The Air Quality Life Index, released by the Energy Policy Institute, University of Chicago, in September, describes South Asia as "consistently the most polluted region with the people there seeing their lives shortened by an average of five years relative to what it would be if the region met the WHO guidelines".

India alone has more than 510 million people living in the Indo-Gangetic plains who are on track to lose more than nine years of life expectancy if 2019 pollution levels persist, the report said.

For Bangladesh, residents may live 5.4 years longer if pollution levels meet the WHO guidelines, while residents of its capital city Dhaka could live 7.7 years longer. Those living in the polluted Terai region of Nepal stand to gain 6.7 years. In Lahore, Pakistan's second-largest city, residents may live five years longer if the WHO guidelines are followed.

"While the exact source of smog over the Indo-Gangetic plains is still being investigated, it is evident that residents of the region, including Kathmandu, are severely affected by respiratory and cardio-vascular ailments during winter," says Bhupendra Das, a pollution researcher at the Institute for Advanced Sustainability Studies, in Potsdam and at Tribhuvan University, Kathmandu.

"The winter months see 'temperature inversion' which traps particle pollutants and prevents the dispersion," he adds. "If the pollutants come from burning plastic waste they are likely to release chlorides, including dioxins and furans which are among the most toxic substances known to man."
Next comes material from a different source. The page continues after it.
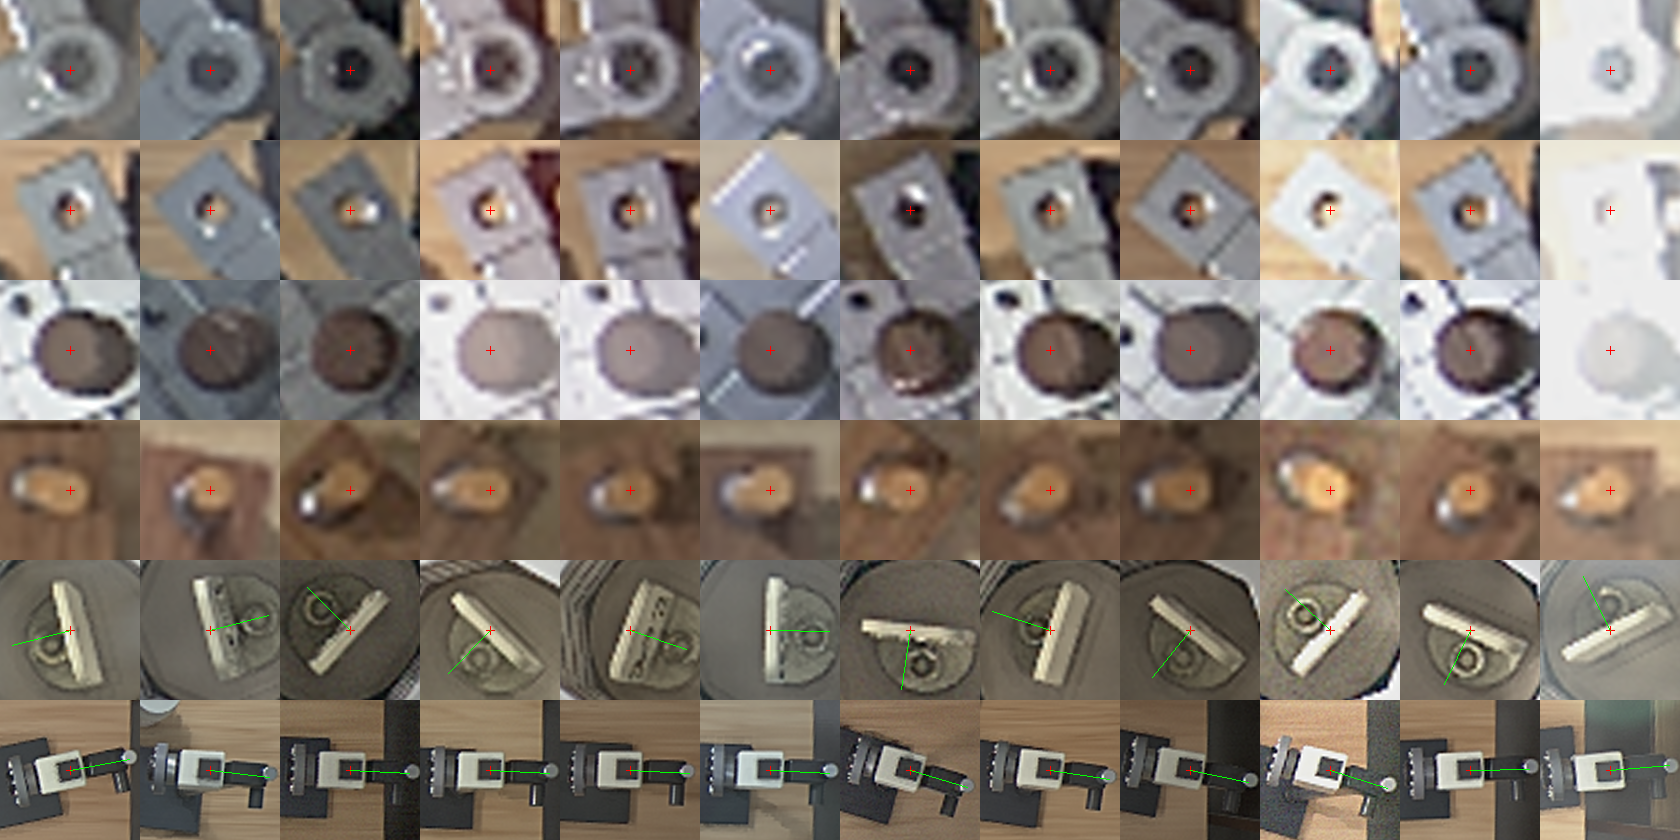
The WHO says particulates cause health problems according to source, size and physical and chemical properties and that the wide variability makes research difficult. Additionally, airborne particulate matter is constantly on the move and undergoes chemical and physical changes in the atmosphere.

Some of the complexity of studying PM 2.5 is evident in research conducted by the Indian Institute of Technology - Madras and published January in Nature Research that showed how pollution over Delhi is different from that in other cities for its high chloride content that was responsible for the haze, lowered visibility and health impacts.
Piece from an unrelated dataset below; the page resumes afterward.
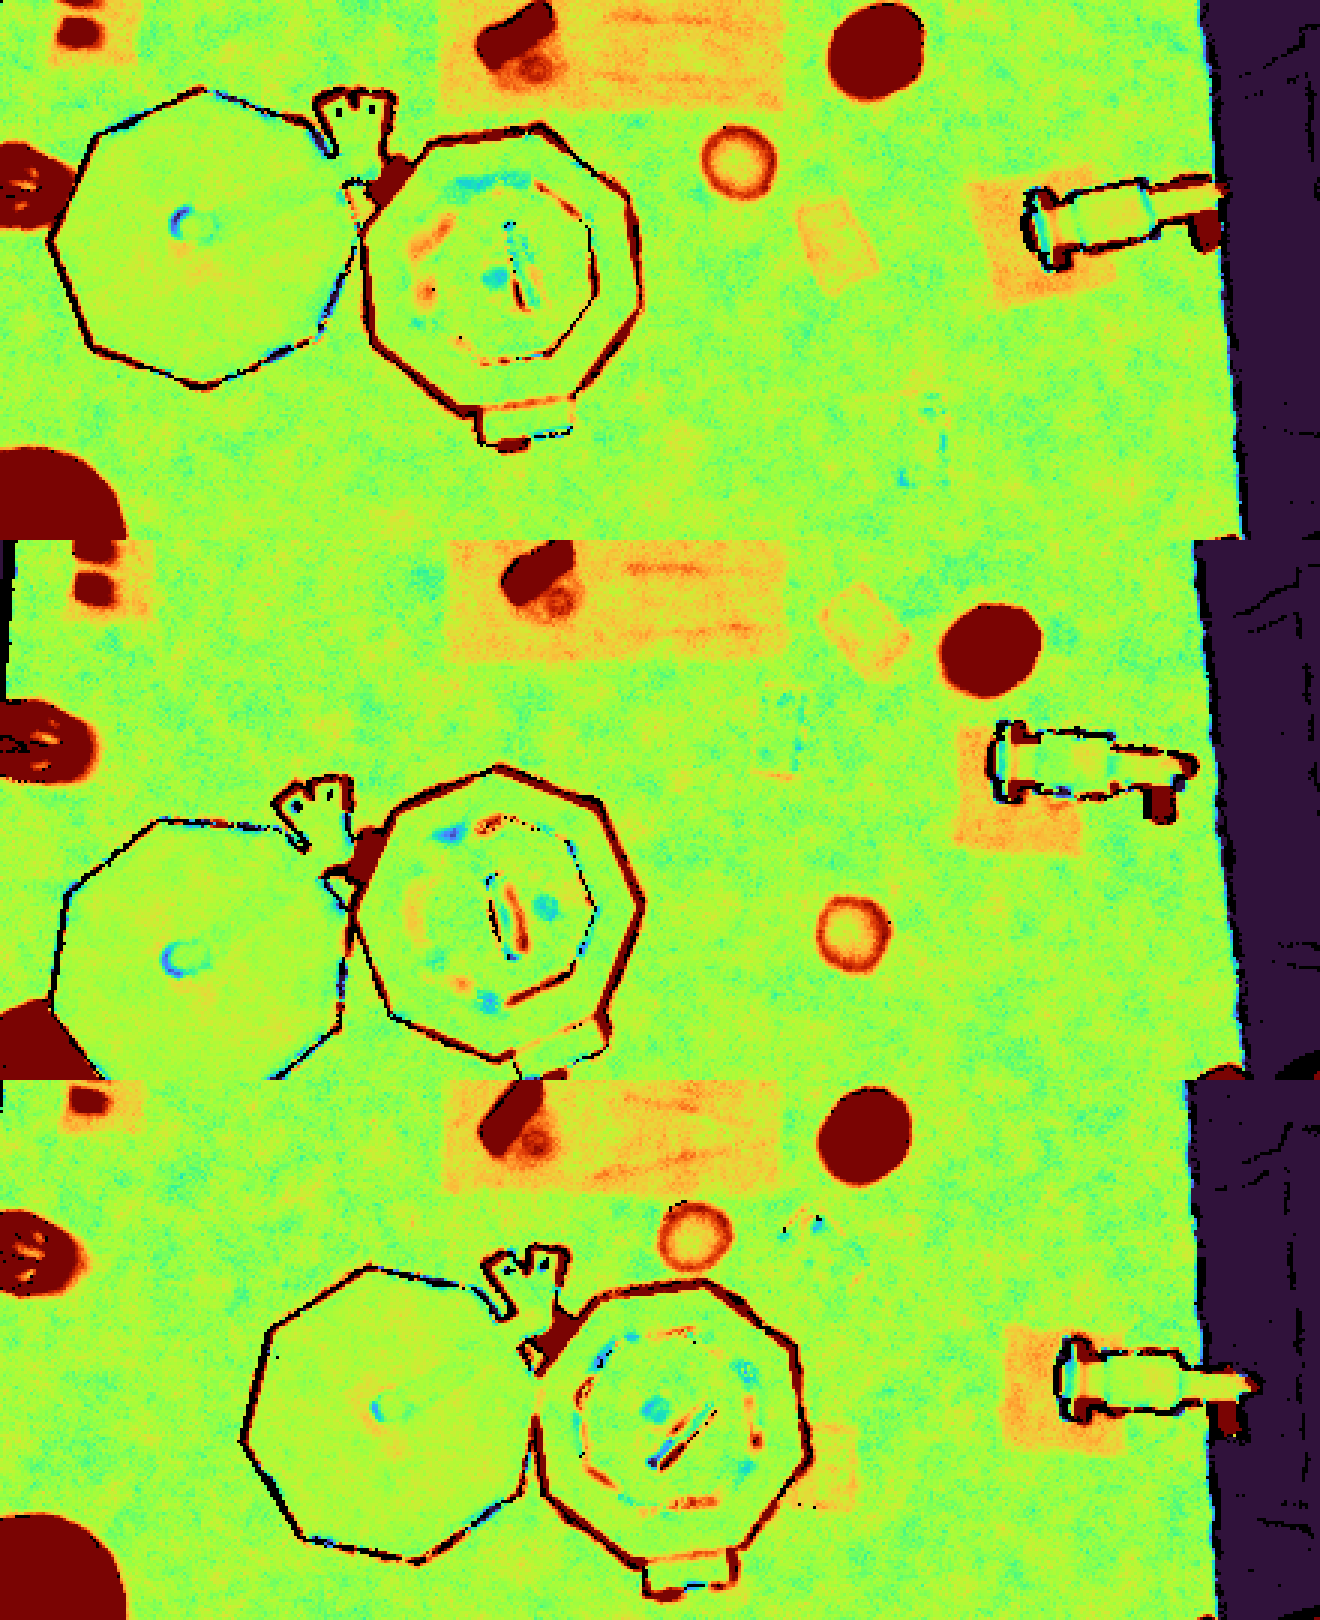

The authors suggest that local concentrations of hydrochloric acid, emitted from burning plastic, contributed significantly to reduced visibility. "Our work implies that identifying and regulating gaseous hydrochloric acid emissions could be critical to improving visibility and human health in India."

In 2019, the Indian government declared a "war on pollution" and launched a National Clean Air Programme with a declared goal of reducing particulate pollution by 20—30/ per cent by 2024 from 2017 levels, although the situation has only worsened since.

In August the local state government in Delhi began installing smog towers at key areas of the city to vacuum up particulate matter and pollutants. However, these 24-meter high structures have not performed at the claimed 80 per cent efficiency with readings for late November and December showing efficiency rates of less than 40 per cent.

In fact, one tower showed the filtered air bearing 300 milligrams of particulate matter per cubic meter — a far cry from the safe limit of five micrograms per cubic meter prescribed by the WHO, making little difference to the number of years of life expectancy that Delhi residents stand to lose.